Divorce:Parents are the most important people in a child's life. When parents can no longer live together and choices must be made, children are deeply impacted. Their sense of security and safety are threatened, even in the "best" of divorces. Children often become angry, feel abandoned, and/or feel like the divorce was caused by something they did or did not do or say. Children who witness or overhear their parents' arguments have a more difficult time than those who do not. Self-esteem and self-confidence are often shattered for everyone in the immediate family, including children, when a divorce occurs. http://www.childrenanddivorce.com


Death Loss: The death of a parent or other close loved one brings overwhelming emotions. One six year old child described to me that losing his mother was like someone "sticking a hand in his chest and ripping his heart out". Children often hide their pain from a grieving parent to avoid adding additional burdens to the family. A grieving child needs a safe place to begin to work through the pain of loss and move toward healing. http://www.childgrief.org


Domestic Violence: Witnessing or being victimized by domestic violence, whether physical or verbal, is very disturbing to a child. A recent study published in the Journal of Pediatrics (146(3):309-310) found that children who had been exposed to violence suffered symptoms of post-traumatic stress disorder, bed wetting or nightmares and increased health problems. For more information on the effects of domestic violence, visit this link: http://www.acadv.org/children.html


Trauma and Abuse: Emotional and psychological scars from trauma and abuse can be long-lasting and severe. Eating disorders, drug abuse, anxiety and depression are a few of the possible outcomes for untreated trauma and abuse. Children are traumatized when they are abused physically, emotionally, sexually, and/or through neglect. Child abuse is defined as any act, or failure to act, that endangers a child's physical or emotional health and development. I am required by law to report any suspected or disclosed child abuse or neglect. Therapy can help a child develop healthy coping skills to address the scars of trauma and abuse.


Low Self-Esteem: Children develop low self-esteem from a number of causes, including all of those listed above.
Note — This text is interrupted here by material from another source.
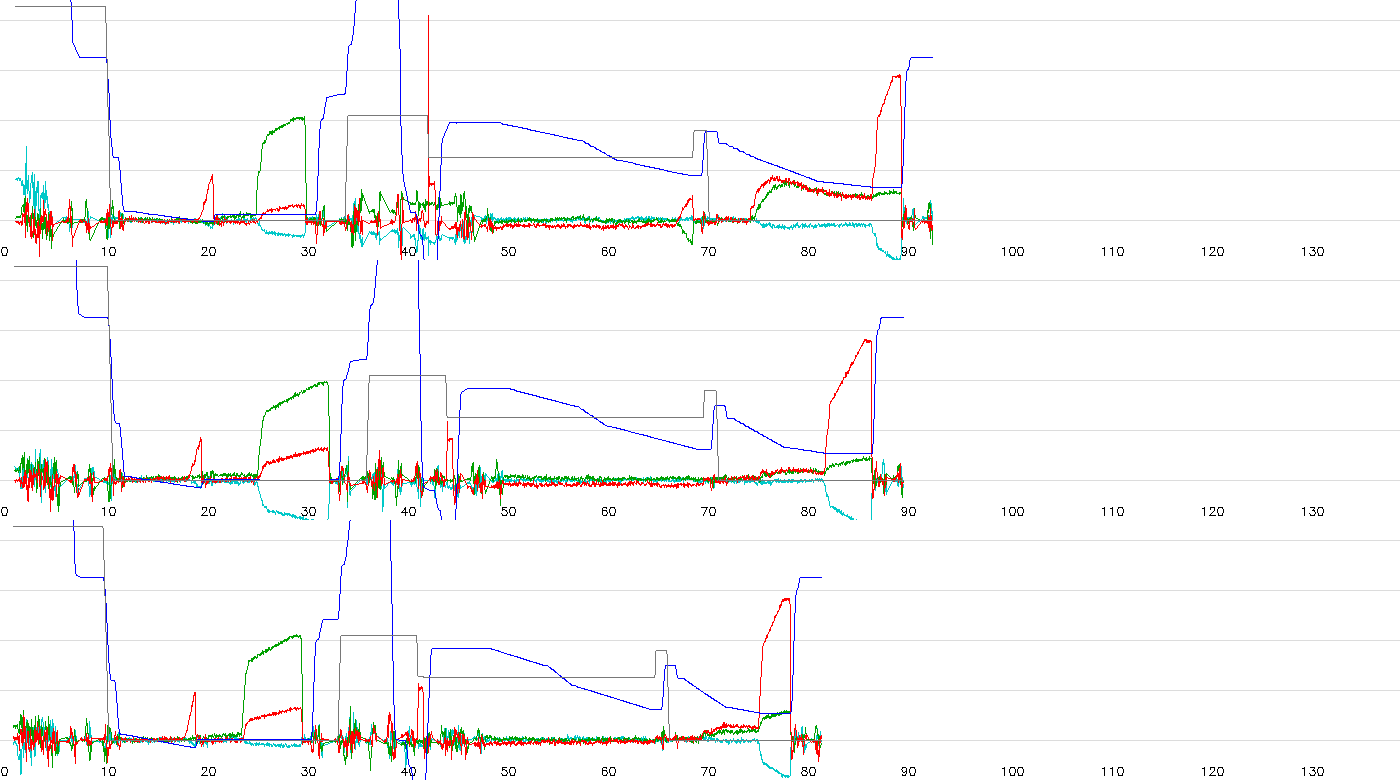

From early in life through adolescence, children have a tendency to blame themselves for whatever is amiss in their lives or their loved one's lives. Divorce, the death of a loved one, domestic violence, verbal abuse, abandonment and other forms of emotional abuse profoundly impact a child's feelings of self-worth. With therapeutic support, a child can begin to build a stronger sense of self and self-worth.


Behavior difficulties: Children act out intense feelings in ways that can be very upsetting to parents. Anger, rage, withdrawal, acting younger than their current age, bed wetting, lying, cheating and other surprising behaviors are a sign that your child is struggling with something. He or she may not have the words to express the source of their troubles. When your child is "acting out", it is time to turn your attention and efforts toward finding the root of the problem.